Weak or commonly misused
- Generic "reviewer of record" listings on Publons or similar aggregators without verifying the venue and review completion.
- Internal committee service at the petitioner's own institution where the committee is routine departmental governance.
- Conference session-chair roles that involve introducing speakers but not evaluating submissions.
- Predatory or pay-to-publish journals that solicit reviewers indiscriminately.
- Bootcamp, undergraduate competition, or student hackathon judging where the work judged is at a training level.
- Self-organized or self-curated competitions where the petitioner is a co-founder of the venue.
RFE Patterns
How USCIS pushes back on this criterion
- "Peer review is expected of senior researchers and is not in itself indicative of extraordinary ability." This argument has become more common in recent years. Officers sometimes write that any senior researcher reviews papers, and so peer review does not distinguish the petitioner. The response approach typically points to the regulatory text, which credits judging without requiring that it exceed the field's norms, and to the selectivity of the venues, the formality of the invitation, and the volume or significance of the review work. Whether the response lands varies by officer.
- "The work judged was not at the same level as the petitioner's own work." Some officers read the criterion to require that the judged work be at a comparable level to the petitioner's own. This reading is contested. The response typically argues that the regulation requires only that the judging be in the same or an allied field, not that the work judged be at the petitioner's level, and points to the practical operation of peer review (where senior reviewers routinely evaluate junior researchers' submissions).
- "The record does not document the judging actually occurred." Officers sometimes accept invitations but not completed work. The response approach is to supply email or system records confirming the review was submitted, and where possible, an editor's or committee chair's confirmation of completion. Privacy obligations often constrain what can be disclosed; redacted records have been credited in past cases.
- "This is a low-tier or unselective venue." Officers test the venue's standing.

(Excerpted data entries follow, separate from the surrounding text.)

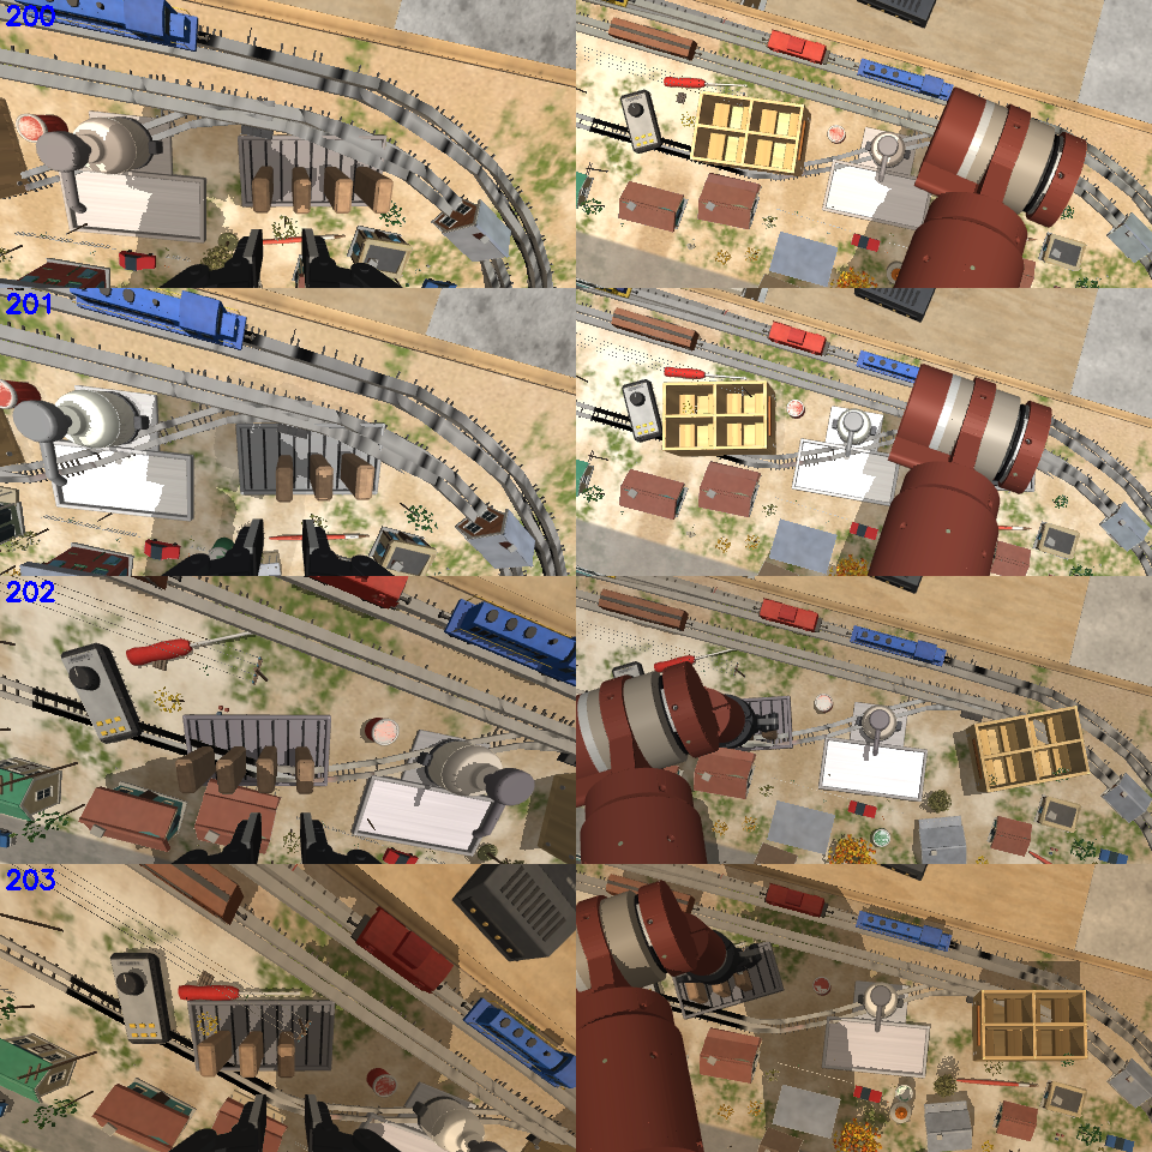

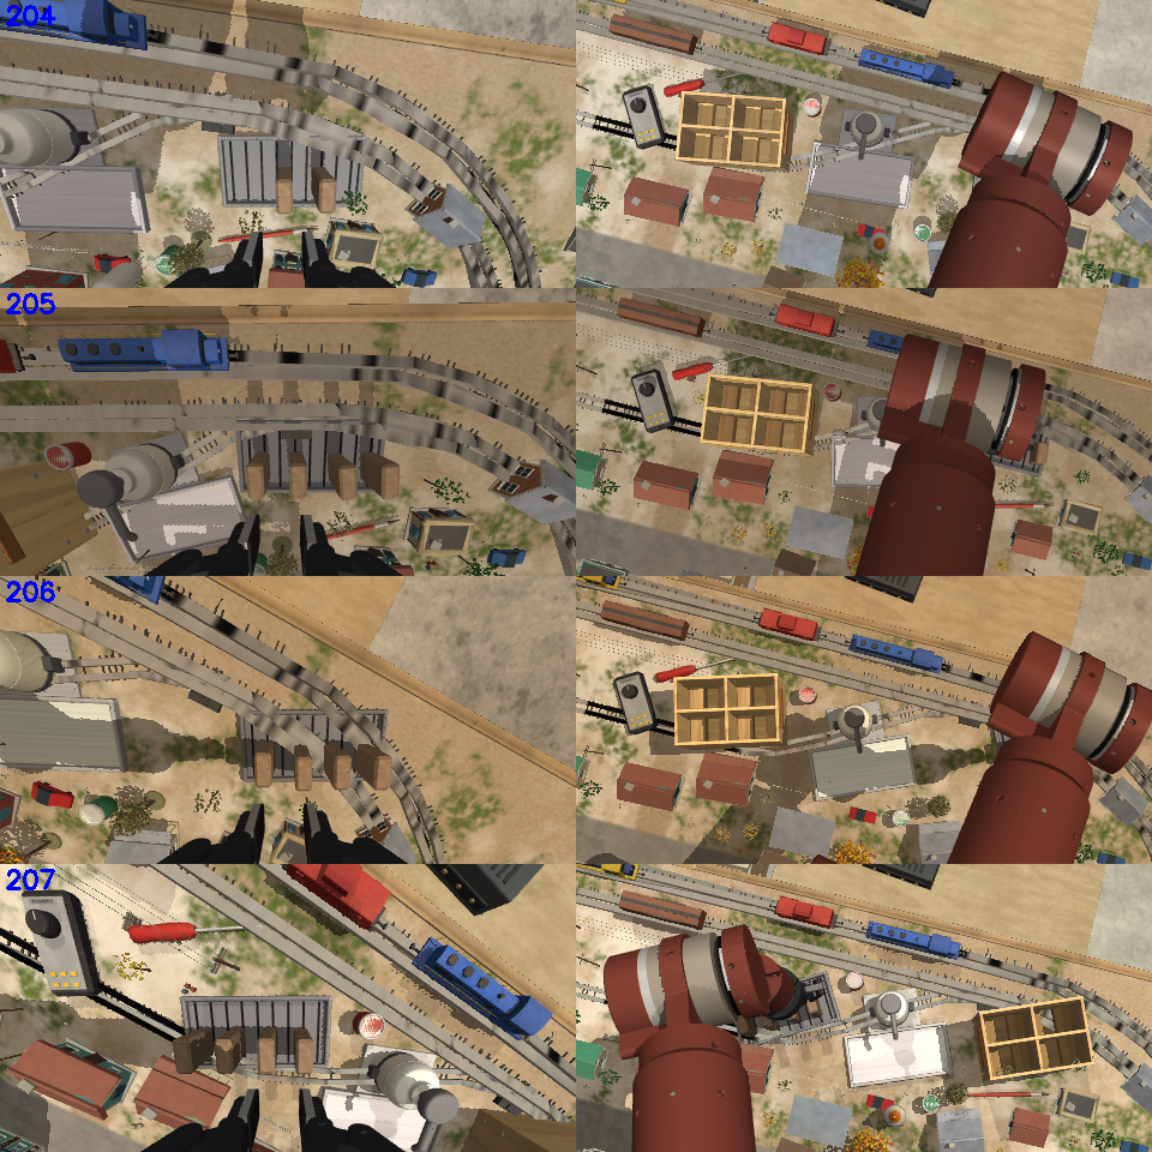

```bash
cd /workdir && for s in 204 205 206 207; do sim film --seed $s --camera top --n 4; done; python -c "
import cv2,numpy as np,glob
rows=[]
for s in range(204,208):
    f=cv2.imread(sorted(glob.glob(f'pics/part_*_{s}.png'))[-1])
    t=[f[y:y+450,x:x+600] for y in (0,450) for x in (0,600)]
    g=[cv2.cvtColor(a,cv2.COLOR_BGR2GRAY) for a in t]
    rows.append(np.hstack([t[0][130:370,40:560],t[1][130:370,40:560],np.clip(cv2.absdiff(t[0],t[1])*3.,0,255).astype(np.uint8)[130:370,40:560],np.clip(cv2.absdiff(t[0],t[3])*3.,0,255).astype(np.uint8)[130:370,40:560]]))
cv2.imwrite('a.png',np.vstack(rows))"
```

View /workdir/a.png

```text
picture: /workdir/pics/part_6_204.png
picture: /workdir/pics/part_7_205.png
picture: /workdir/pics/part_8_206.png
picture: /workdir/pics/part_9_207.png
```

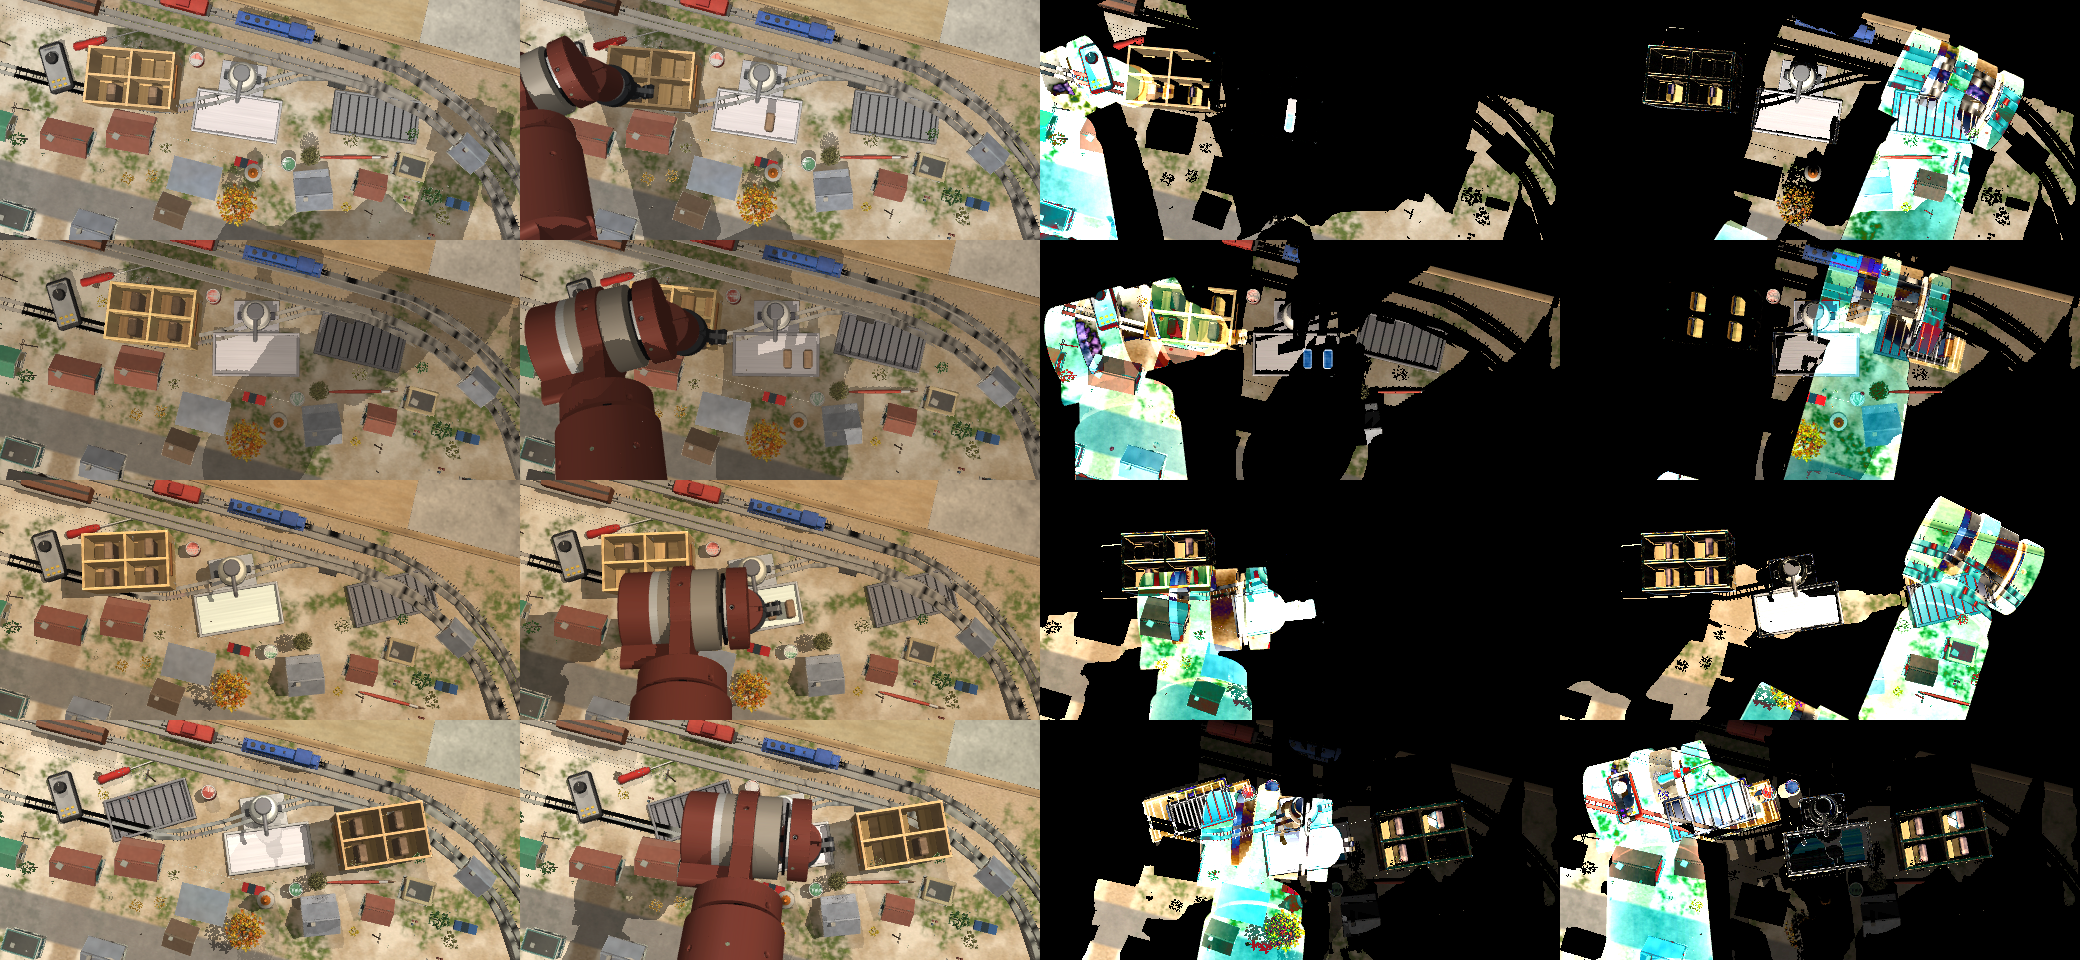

The response typically attaches the venue's acceptance rate, program committee composition, editorial board, and field-wide reputation indicators (impact factor for journals, conference rankings for CS).
- "This is editorial board service in name only." Officers sometimes distinguish honorary listing from substantive editorial work. The response generally requires a description of the actual editorial duties, frequency of review assignments, and where possible, a confirming statement from the editor-in-chief.
- "The petitioner has only one or two judging instances in the record." Officers have read the criterion to require sustained judging, although the regulation does not state a numerical threshold. The response approach is to argue the regulatory text and to supplement with whatever judging instances exist; where the record is thin, the criterion may be argued together with strong other criteria rather than relied on as a primary criterion.